現在の福島復興政策では、被災地で除染と復興事業を実施し、被災者が被災地で生活再建を果たすことが可能な法的・制度的状態を創造することがめざされている。この福島復興政策にとって、本質的には、避難指示が解除された地域に、被災者が帰還するかどうかに関心はない。避難指示を解除すること、すなわち、被災者が被災地に帰還して生活再建を果たすことが可能になったという法的・制度的状態を創造すること自体が目的だからである。避難指示を解除した後は、帰還してもしなくても、被災者の人生は被災者が“主体”となって選べばよいということになっている。

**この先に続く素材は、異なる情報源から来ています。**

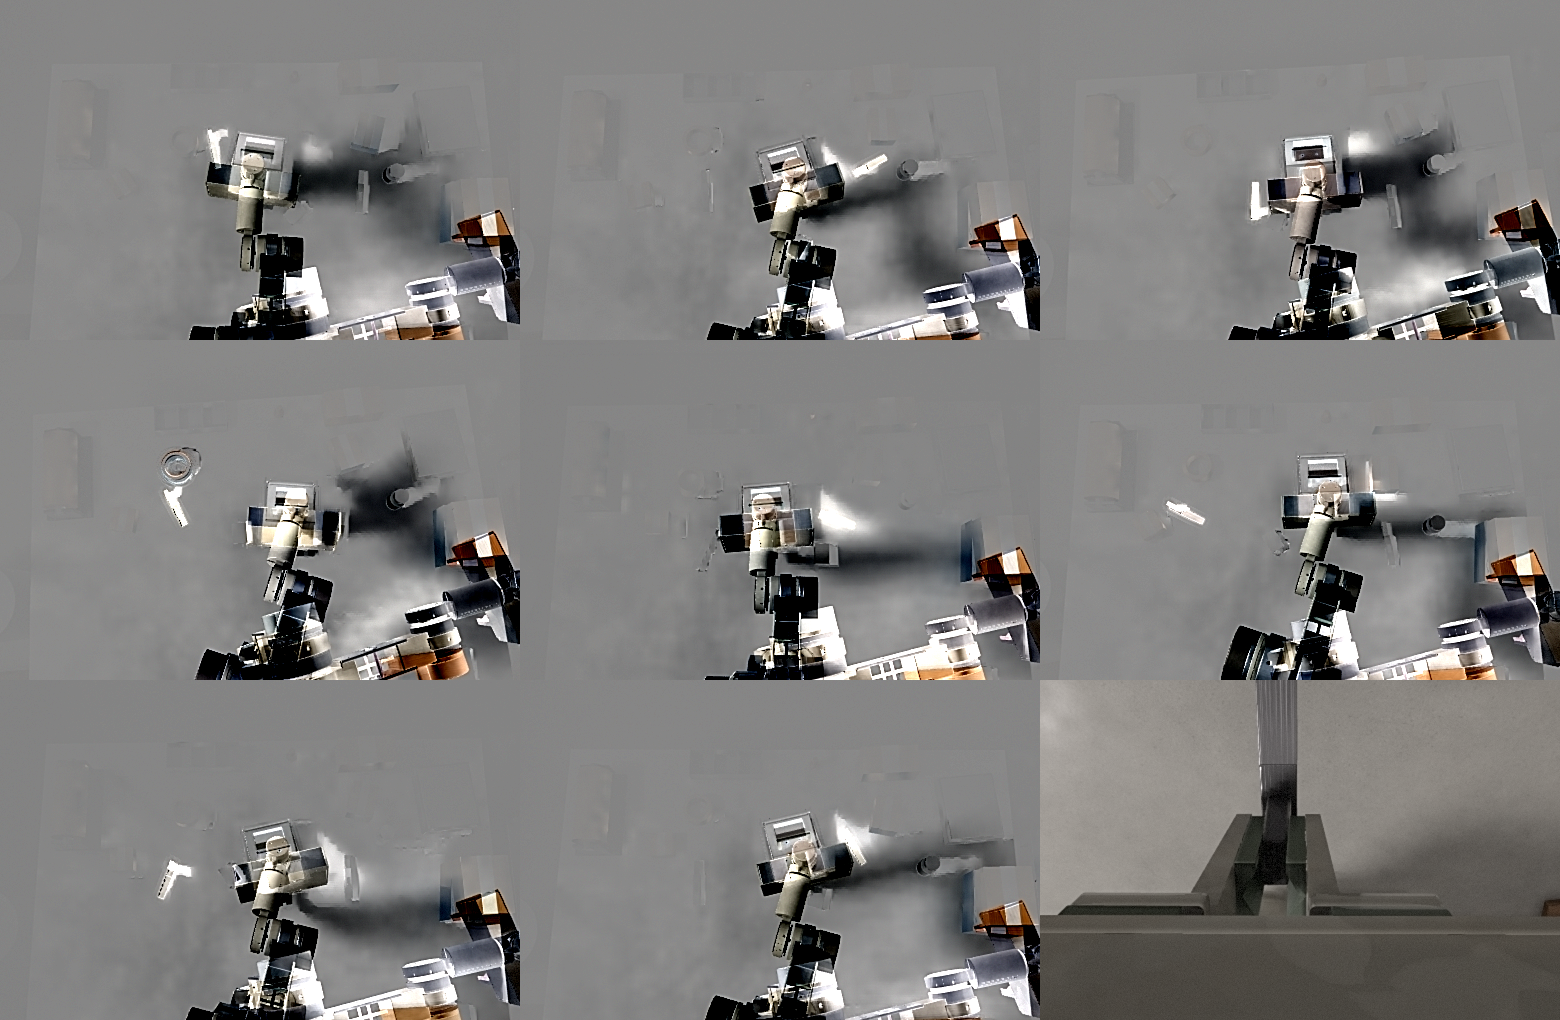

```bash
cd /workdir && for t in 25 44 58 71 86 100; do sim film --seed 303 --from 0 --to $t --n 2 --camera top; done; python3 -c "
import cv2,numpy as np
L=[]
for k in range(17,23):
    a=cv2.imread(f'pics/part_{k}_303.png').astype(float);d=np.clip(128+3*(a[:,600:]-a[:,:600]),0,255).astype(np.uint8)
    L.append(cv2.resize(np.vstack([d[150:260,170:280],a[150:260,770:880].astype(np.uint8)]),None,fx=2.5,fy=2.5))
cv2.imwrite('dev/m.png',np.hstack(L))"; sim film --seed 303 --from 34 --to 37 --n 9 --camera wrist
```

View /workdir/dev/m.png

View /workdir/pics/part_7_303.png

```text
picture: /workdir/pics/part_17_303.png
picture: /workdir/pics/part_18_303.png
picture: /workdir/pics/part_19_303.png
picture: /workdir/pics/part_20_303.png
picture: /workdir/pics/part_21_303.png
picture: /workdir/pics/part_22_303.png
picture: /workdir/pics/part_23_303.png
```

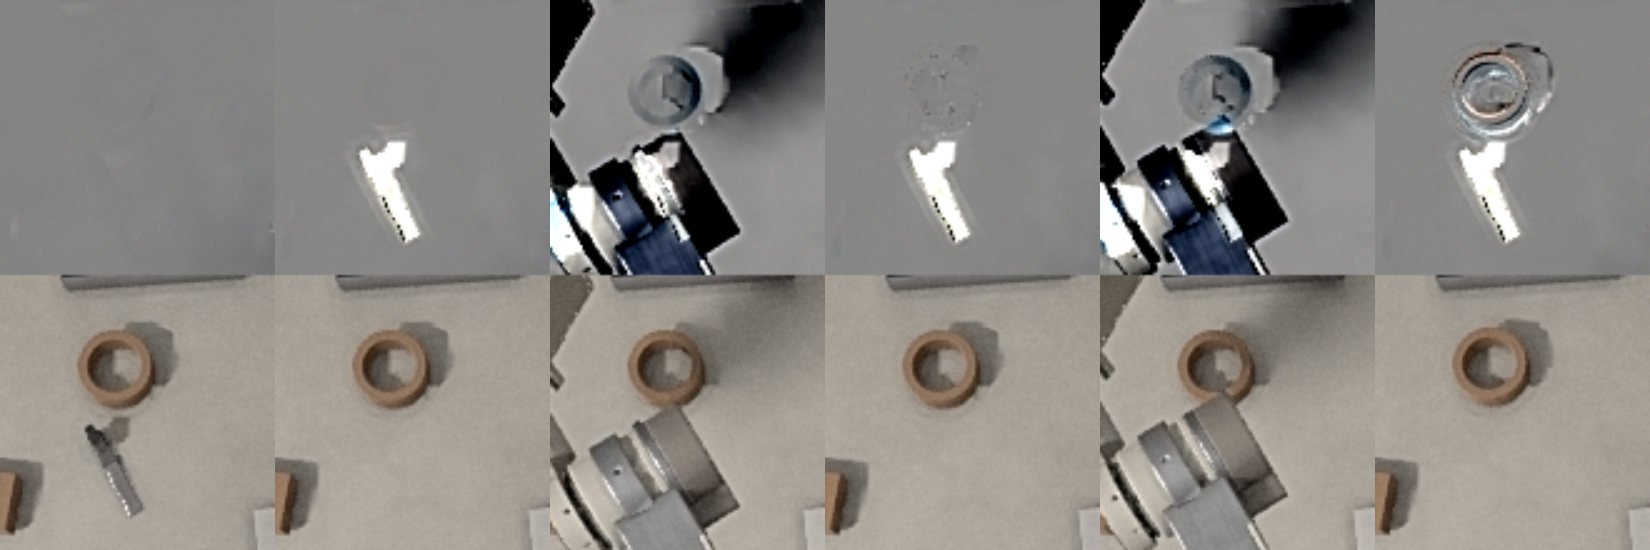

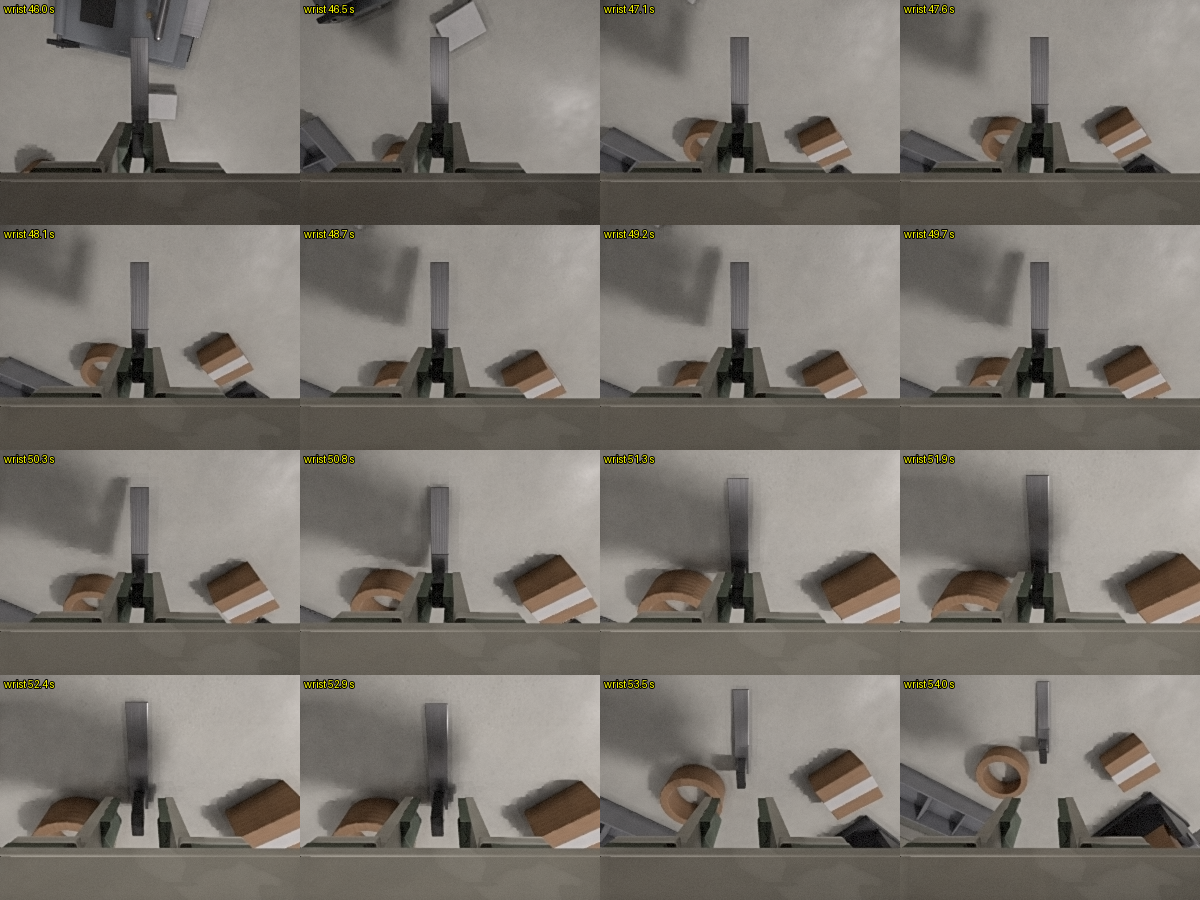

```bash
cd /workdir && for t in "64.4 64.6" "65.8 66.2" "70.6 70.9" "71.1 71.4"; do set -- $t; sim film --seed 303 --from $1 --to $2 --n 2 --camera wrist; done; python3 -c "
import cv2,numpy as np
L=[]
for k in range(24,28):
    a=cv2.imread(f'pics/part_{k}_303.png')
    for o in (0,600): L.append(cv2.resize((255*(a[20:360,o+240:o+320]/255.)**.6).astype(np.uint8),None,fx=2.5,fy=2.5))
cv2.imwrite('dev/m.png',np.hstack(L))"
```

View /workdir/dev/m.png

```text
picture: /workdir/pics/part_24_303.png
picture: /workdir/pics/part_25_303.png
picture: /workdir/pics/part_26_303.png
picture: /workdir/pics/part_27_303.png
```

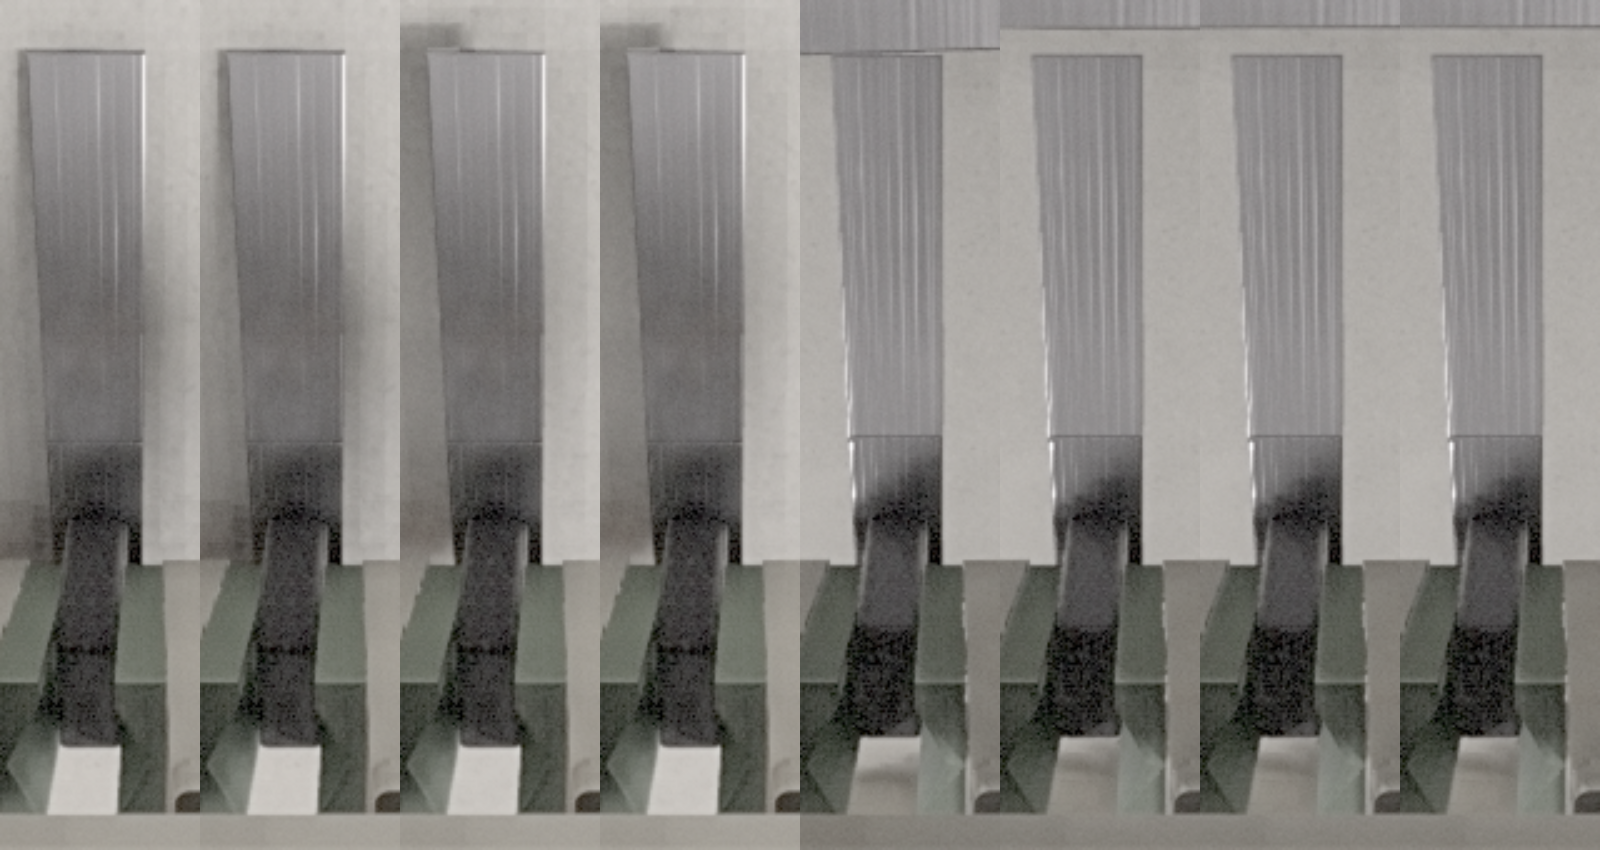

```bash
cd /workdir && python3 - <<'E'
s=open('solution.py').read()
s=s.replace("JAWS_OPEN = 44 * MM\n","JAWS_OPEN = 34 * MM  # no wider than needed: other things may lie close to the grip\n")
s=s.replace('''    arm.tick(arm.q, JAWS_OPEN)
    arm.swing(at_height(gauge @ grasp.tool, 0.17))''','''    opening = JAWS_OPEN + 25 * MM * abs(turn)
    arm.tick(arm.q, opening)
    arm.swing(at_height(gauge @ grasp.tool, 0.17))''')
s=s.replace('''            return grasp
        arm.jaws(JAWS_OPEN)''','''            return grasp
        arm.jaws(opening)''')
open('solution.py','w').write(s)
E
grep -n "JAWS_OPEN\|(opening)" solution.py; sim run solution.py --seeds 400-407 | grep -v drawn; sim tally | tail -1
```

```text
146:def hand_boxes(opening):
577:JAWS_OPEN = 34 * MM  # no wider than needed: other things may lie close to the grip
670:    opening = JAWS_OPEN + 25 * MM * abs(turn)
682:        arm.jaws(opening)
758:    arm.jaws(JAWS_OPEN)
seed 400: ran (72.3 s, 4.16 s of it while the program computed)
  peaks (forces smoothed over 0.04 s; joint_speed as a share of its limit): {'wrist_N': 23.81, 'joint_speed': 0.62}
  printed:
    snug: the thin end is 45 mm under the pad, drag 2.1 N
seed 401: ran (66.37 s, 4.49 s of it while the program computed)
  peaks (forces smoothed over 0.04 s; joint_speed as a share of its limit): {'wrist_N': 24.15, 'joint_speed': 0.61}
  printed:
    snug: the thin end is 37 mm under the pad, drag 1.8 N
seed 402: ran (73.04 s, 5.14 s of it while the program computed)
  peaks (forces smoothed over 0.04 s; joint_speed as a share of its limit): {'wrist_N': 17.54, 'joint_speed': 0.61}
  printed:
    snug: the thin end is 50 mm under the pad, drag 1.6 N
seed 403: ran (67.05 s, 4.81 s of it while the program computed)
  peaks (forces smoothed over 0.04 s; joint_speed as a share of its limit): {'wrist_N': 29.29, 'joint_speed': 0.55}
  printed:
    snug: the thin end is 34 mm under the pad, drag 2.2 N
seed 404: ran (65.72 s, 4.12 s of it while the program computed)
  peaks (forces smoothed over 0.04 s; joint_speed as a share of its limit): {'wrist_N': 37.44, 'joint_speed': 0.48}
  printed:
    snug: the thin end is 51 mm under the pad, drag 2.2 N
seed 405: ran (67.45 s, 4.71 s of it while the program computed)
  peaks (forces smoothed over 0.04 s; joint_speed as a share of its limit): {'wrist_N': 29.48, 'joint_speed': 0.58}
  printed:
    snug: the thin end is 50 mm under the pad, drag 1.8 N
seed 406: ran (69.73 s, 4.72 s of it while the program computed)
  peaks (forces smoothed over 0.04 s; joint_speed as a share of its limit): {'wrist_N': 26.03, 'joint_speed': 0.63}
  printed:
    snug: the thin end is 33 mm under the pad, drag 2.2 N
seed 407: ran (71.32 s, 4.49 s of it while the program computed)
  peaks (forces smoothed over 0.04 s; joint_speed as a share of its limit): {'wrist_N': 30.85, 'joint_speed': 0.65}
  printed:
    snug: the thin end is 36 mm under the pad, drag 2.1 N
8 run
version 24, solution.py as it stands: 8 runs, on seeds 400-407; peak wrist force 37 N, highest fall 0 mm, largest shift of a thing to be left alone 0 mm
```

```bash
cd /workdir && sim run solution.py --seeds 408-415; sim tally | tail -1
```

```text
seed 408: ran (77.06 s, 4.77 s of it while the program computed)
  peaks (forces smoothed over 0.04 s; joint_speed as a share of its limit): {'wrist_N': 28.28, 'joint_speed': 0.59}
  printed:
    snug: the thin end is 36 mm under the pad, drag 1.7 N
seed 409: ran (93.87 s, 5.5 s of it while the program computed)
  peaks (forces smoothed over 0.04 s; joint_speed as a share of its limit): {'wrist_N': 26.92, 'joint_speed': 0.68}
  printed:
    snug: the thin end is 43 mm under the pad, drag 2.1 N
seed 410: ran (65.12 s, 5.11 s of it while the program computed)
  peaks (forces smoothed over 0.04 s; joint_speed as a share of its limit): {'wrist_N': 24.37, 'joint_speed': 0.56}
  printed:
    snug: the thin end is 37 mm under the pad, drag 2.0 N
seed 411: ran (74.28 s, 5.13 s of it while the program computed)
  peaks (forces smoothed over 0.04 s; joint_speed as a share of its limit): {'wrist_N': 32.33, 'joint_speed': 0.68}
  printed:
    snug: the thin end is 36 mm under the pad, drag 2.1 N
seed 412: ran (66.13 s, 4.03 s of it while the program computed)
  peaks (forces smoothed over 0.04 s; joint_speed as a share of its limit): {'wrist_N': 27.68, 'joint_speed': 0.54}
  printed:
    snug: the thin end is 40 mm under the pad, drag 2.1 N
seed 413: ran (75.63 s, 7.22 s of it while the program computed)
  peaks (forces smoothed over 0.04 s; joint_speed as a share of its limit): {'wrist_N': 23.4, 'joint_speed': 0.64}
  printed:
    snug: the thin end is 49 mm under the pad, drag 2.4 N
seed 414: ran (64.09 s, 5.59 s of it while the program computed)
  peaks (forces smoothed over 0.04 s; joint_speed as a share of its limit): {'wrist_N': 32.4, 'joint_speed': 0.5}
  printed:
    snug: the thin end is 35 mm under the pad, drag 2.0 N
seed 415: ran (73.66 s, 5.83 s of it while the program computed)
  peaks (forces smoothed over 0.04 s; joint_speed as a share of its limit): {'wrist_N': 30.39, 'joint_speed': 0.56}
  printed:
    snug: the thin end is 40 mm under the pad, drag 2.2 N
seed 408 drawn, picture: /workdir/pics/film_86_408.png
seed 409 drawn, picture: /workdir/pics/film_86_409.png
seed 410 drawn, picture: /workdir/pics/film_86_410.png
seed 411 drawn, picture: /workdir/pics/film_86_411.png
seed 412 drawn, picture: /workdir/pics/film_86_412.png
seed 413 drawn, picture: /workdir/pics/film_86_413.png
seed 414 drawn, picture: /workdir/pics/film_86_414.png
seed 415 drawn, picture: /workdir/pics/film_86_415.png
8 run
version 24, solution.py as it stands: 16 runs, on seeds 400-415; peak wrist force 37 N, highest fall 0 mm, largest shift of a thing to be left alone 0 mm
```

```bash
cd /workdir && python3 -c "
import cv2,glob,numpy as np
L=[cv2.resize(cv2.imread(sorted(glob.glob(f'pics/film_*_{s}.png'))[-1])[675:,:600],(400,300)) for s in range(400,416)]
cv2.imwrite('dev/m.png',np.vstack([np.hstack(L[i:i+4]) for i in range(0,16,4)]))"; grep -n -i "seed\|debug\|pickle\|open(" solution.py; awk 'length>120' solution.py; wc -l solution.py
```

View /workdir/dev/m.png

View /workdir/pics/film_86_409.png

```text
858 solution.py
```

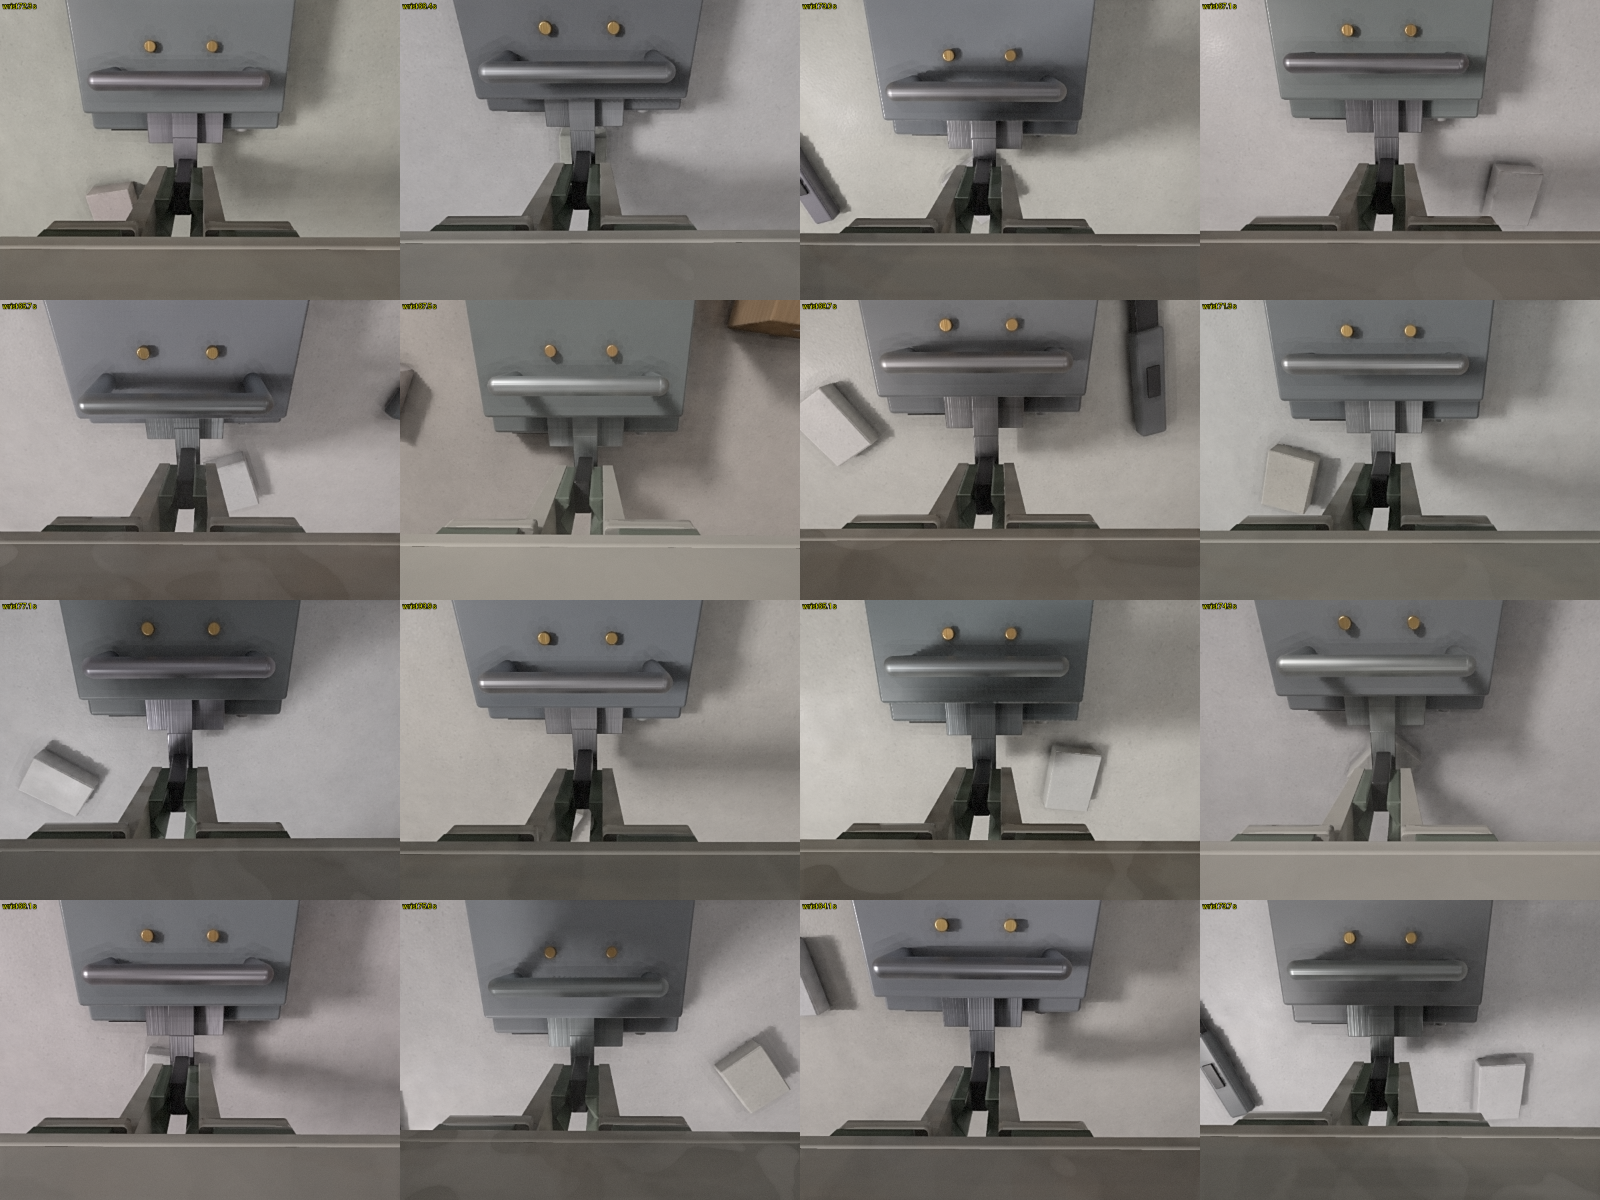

しかし、被災地の現状は上述の通りである。そのような中で、「復興」だけが進んでいる。現在の福島復興政策のもとでは、被災者が望むことと、福島復興政策がめざしていることには食い違いがあって、「復興」が進めば進むほど、被災者にとって「復興」はどんどん疎遠なものになっていくという構図がある。福島復興政策の転換は、この「復興」の流れを加速化するものであり、被災者は、生活再建どころか、避難生活さえままならない状況に追い込まれてゆく。
原子力災害は、原因者の存在、被害の広域性と長期性、避難の広域性と長期性をその特質とする。被害と避難が広域かつ長期におよぶため、被災者が生活再建を望む場所は被災地とは限らない。被災者や被災地の実態をしっかりと把握すること、そして、そこから、一人ひとりの生活再建に向けた政策をつくり、実行していくという、「普通のこと」が求められている。帰還か長期避難か移住かにかかわらず、住宅、雇用、健康管理、医療・福祉、賠償など、あらゆる面で、被災者一人ひとりの意思の実現を保障する複線型の福島復興政策を確立することが求められている。